À quelque chose malheur est bon. Il a fallu cette épidémie providentielle de peste [bubonique et pulmonaire], c’est bien le cas de le dire, pour qu’on se décide et qu’on emploie les grands moyens pour se débarrasser des crasses séculaires dans les villes et villages [la bactérie de la peste, qui se développe chez les rats, est véhiculée par les puces].

C’est maintenant qu’on réalise qu’on est assis depuis des années sur une mine d’or…dures qu’on a oublié de déblayer ou, à défaut, d’exploiter. Et d’un coup, le gouvernement trouve des moyens importants pour faire le boulot [des mesures d’urgences ont été adoptées pour enrayer la progression de l’épidémie], alors que depuis l’indépendance de Madagascar, il y a 57 ans, aucun pouvoir n’a pensé à doter les grandes villes d’un service de voirie adapté aux besoins d’une population grandissante, gonflée par un exode rural incontrôlé et irréversible.
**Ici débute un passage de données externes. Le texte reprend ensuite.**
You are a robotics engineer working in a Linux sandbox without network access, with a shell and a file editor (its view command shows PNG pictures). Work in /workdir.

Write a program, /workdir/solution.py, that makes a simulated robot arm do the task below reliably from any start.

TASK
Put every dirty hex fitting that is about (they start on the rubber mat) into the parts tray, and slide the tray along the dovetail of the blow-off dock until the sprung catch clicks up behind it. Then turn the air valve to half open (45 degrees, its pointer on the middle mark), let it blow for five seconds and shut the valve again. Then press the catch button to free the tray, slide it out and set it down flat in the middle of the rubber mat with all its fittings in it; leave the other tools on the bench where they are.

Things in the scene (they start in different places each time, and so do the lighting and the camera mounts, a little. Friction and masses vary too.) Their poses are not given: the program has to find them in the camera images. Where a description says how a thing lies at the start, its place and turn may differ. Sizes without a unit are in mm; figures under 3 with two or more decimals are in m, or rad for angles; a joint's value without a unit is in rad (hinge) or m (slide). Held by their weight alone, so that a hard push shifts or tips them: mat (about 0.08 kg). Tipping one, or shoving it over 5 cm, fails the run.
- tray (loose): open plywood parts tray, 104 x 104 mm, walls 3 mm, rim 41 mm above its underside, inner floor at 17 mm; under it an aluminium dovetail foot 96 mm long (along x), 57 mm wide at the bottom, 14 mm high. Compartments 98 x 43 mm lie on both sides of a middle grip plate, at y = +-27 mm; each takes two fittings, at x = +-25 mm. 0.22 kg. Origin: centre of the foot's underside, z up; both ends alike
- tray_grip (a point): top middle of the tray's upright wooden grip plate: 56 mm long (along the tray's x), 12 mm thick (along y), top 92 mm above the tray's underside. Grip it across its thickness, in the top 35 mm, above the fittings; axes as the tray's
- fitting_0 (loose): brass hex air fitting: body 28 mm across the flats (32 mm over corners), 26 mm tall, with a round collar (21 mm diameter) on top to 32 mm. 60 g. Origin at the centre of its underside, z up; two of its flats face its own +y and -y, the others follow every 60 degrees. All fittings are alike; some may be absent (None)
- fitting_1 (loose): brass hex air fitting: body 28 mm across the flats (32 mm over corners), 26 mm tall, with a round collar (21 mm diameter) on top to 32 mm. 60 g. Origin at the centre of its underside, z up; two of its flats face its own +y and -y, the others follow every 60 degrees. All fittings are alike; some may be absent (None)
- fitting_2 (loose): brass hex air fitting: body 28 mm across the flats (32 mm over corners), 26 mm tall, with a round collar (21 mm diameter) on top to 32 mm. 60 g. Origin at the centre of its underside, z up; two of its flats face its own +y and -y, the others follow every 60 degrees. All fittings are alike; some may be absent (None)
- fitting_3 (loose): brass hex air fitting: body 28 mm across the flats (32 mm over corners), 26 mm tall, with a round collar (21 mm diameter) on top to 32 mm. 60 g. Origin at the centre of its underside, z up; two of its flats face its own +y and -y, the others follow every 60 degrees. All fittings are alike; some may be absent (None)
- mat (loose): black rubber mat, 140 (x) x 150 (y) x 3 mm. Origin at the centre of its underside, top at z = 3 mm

Les règles les plus élémentaires d’hygiène ignorées

Au fil des années, le problème s’est compliqué avec des infrastructures dépassées en quantité et en qualité, les constructions illicites qui ignorent les normes les plus élémentaires d’hygiène, une anarchie érigée en règle de vie par une population de plus en plus inculte et indisciplinée, hermétique à toute éducation et sensibilisation.

La semaine dernière, lors de l’ouverture de la réunion sur les finances locales à Antananarivo, à l’hôtel Carlton, le Premier ministre [Olivier Mahafaly Solonandrasana] trouvait encore le moyen de déclarer qu’il n’existerait pas de subventions exceptionnelles [pour le problème de la peste]. Comme si la situation ne l’exigeait pas ? Pourtant, l’OMS [Organisation mondiale de la santé] a bien débloqué illico presto 300 000 dollars [255 000 euros] pour parer au plus pressé.

En 57 ans, on n’a jamais su gérer les ordures, et on n’a pas voulu, ni pu doter les sapeurs-pompiers de moyens, mis à part avec de l’assistanat et de la mendicité. On a toujours fait dans le superficiel et dans la propreté de façade lors de grandes occasions comme le sommet de la Francophonie [26 au 27 novembre 2016] pendant lequel on avait sorti les blindés pour surveiller ceux qui jettent les emballages de chewing-gum dans la rue, ou bien les Jeux de la Francophonie en 1997 pendant lesquels on avait réussi à dégager [le quartier d’] Analakely de ses marchands sauvages.

On n’a jamais compris que l’hygiène et la propreté, c’est d’abord pour ceux qui sont condamnés à vivre jusqu’à l’éternité à Madagascar, et non pour les beaux yeux de ceux qui ont le privilège de visiter l’île la plus pauvre du monde. Pendant des années, on n’a jamais cherché comment traiter les ordures de façon rationnelle, à imaginer qu’un jour elles pourraient ensevelir toute la ville, tout le pays. Y penser, c’est faire une bonne politique, c’est gouverner.

La saison pesteuse jusqu’en mars

Il eût été injuste et miraculeux qu’un jour ou l’autre la peste ne naisse ipso facto dans son berceau naturel. Après des années de sursis, les bornes sont dépassées et les conséquences sont immédiates et dramatiques. Reste que ce ne sont pas toujours les vrais fautifs qui paient de leur vie la négligence des autres.

On ignore quand on verra le bout du tunnel dans cette tragédie moyenâgeuse. À en croire la météo du ministère de la Santé publique, la saison pesteuse courra jusqu’en mars. Il va falloir se gargariser de beaucoup d’anticorps pour pouvoir résister à cette pandémie. La bataille se complique à partir du moment où elle gagne les zones urbaines comme le craint l’OMS à juste titre.

On espère que les survivants, dirigeants comme habitants, auront retenu la leçon. On s’est trompé d’ennemi il y a quelques années en menant à fond la caisse la lutte des classes. Aujourd’hui, on se rend compte que la lutte de crasse est la révolution qu’il fallait faire. Socialiste ou capitaliste, c’est la base de la meilleure des Constitutions.